During their lessons, Mrs. Compson reveals how her family was torn apart by tragedy, jealousy, and betrayal, and her stories force Sarah to face uncomfortable truths about her own alienation from her widowed mother. As their friendship deepens, Mrs. Compson confides in Sarah the truth about why she wants to sell Elm Creek Manor. In turn, Sarah seeks a way to bring life and joy back to the estate so Mrs. Compson can keep her home-and Sarah can keep her cherished friend.

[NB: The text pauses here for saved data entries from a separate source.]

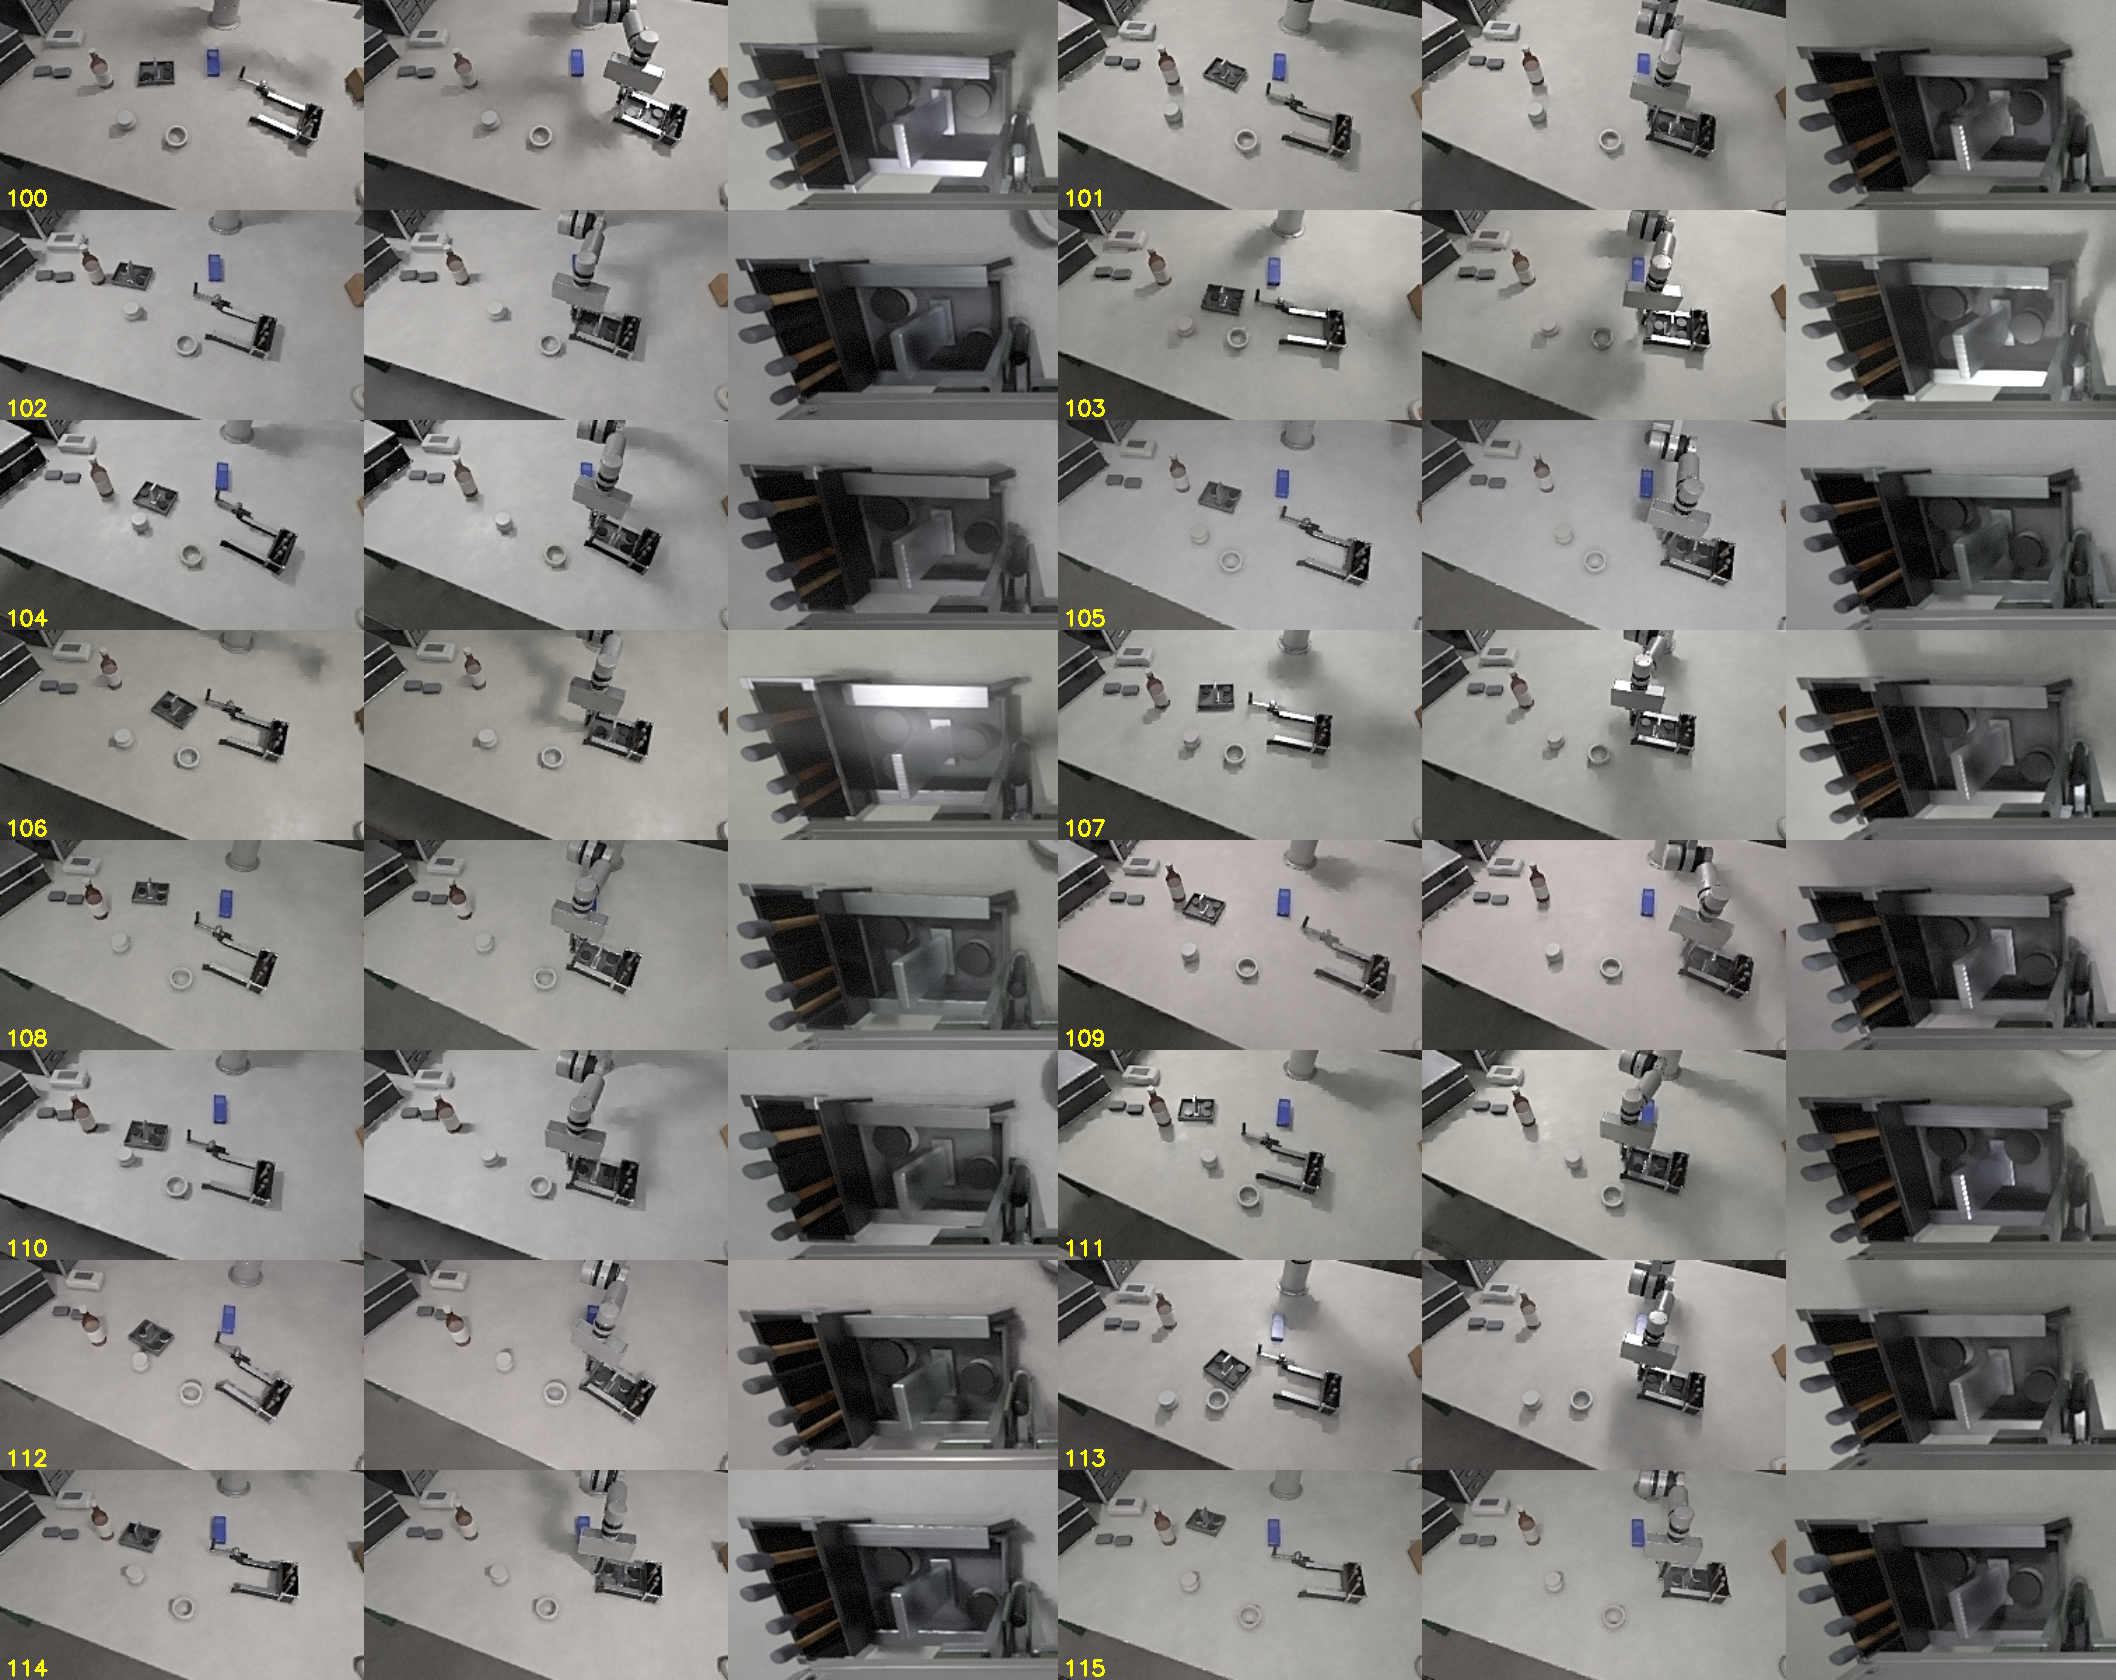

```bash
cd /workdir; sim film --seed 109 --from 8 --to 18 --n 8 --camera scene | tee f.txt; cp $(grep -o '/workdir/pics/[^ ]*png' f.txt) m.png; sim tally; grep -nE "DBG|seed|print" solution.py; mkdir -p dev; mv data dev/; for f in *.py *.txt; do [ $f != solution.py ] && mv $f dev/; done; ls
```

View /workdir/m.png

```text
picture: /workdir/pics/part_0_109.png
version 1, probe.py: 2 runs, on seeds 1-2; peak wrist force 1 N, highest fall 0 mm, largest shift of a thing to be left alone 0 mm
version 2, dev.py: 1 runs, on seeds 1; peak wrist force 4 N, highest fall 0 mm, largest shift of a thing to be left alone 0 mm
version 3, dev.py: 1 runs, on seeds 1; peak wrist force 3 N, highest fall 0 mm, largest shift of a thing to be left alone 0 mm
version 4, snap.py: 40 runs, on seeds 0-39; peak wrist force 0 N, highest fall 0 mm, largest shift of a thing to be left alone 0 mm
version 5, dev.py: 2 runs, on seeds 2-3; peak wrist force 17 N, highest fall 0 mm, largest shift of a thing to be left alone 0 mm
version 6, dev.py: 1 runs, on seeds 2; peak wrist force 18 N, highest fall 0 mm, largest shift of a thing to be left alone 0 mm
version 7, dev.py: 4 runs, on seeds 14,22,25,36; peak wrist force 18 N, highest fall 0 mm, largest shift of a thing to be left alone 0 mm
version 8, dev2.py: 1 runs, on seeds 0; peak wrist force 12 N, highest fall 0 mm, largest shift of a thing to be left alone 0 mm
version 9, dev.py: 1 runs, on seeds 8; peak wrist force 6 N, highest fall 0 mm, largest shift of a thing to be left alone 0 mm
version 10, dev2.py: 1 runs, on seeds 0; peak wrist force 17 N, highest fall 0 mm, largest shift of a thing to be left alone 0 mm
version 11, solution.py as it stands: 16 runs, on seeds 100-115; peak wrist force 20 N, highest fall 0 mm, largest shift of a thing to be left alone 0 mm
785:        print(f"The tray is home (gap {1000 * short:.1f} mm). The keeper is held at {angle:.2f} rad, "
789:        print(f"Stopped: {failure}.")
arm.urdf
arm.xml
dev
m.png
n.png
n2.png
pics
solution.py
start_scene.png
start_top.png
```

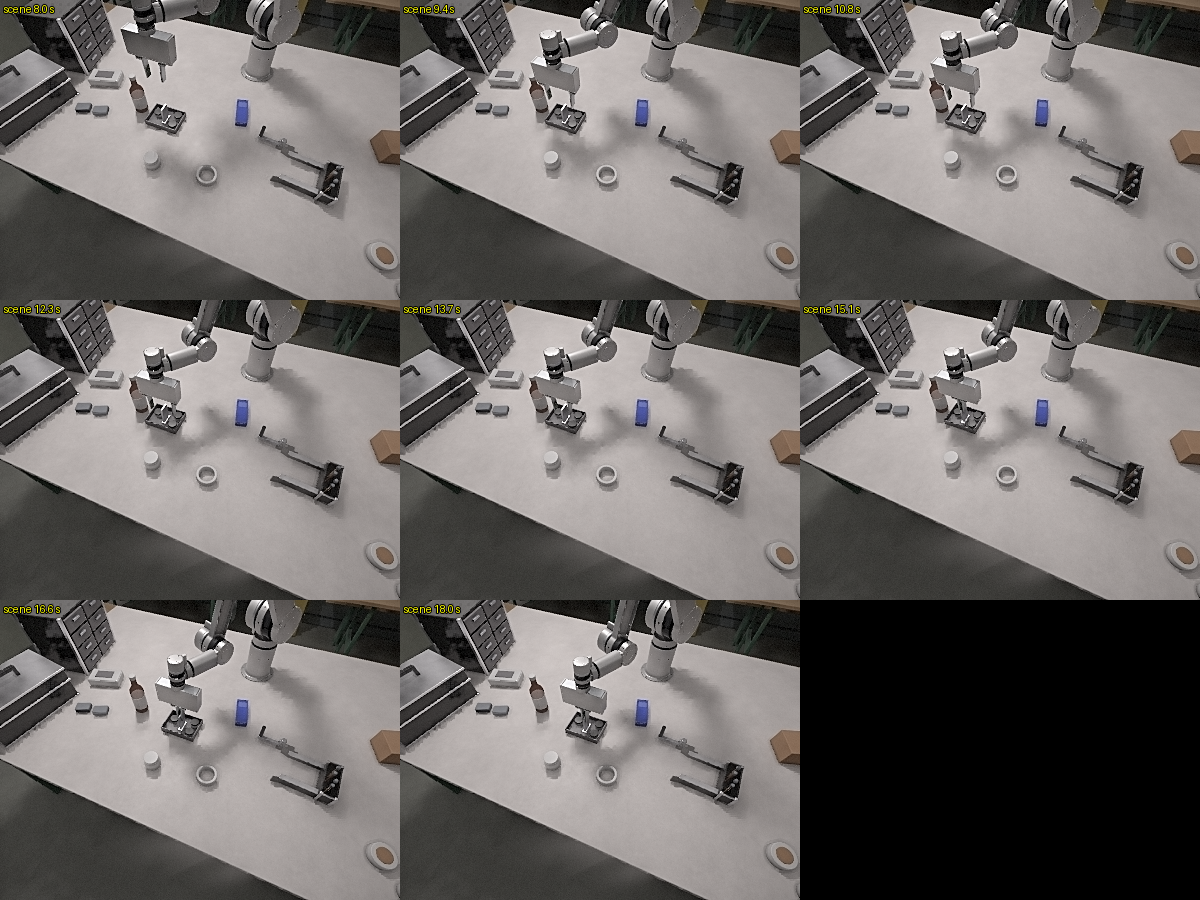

The Quilter's Apprentice teaches deep lessons about family, friendship, and sisterhood, and about creating a life as you would a quilt: with time, love, and patience, piecing the miscellaneous and mismatched scraps into a beautiful whole.
FROM THE CRITICS
Publishers Weekly
Quilting is the overall motif of this leisurely paced, predictable first novel, set in a small Pennsylvania college town. Young Sarah McClure, an accountant tired of number-crunching, has accompanied her landscaper husband to the area, but she soon finds that jobs are few and uninteresting. Discouraged, she agrees to do housework on a temporary basis at Elm Creek Manor, a mansion on the edge of town. The manor's occupant, Sylvia Compson, an embittered master quilter and widow in her 70s, has returned to the family home following the death of her sister to ready it for sale. Sylvia's story, told with increasingly long flashbacks and confidences during the private quilting lessons she agrees to give Sarah, reveal a tormented family history of wealth and privilege ruined by tragedy. Sarah's sympathy for Sylvia is juxtaposed against the innuendoes she hears at meetings of the Tangled Web Quilters, a group of local women who mistrust Sylvia. Meant to be a sympathetic catalyst, Sarah comes across as whiny instead of plucky, and the book is burdened by far too many descriptions of her job interviews and subsequent insecurities. Chiaverini is at her best when describing the manor and its once grand history, but her prose is merely serviceable and the dialogue is stilted. Sure to be compared to Whitney Otto's How to Make an American Quilt, this novel fails to connect on an emotional level.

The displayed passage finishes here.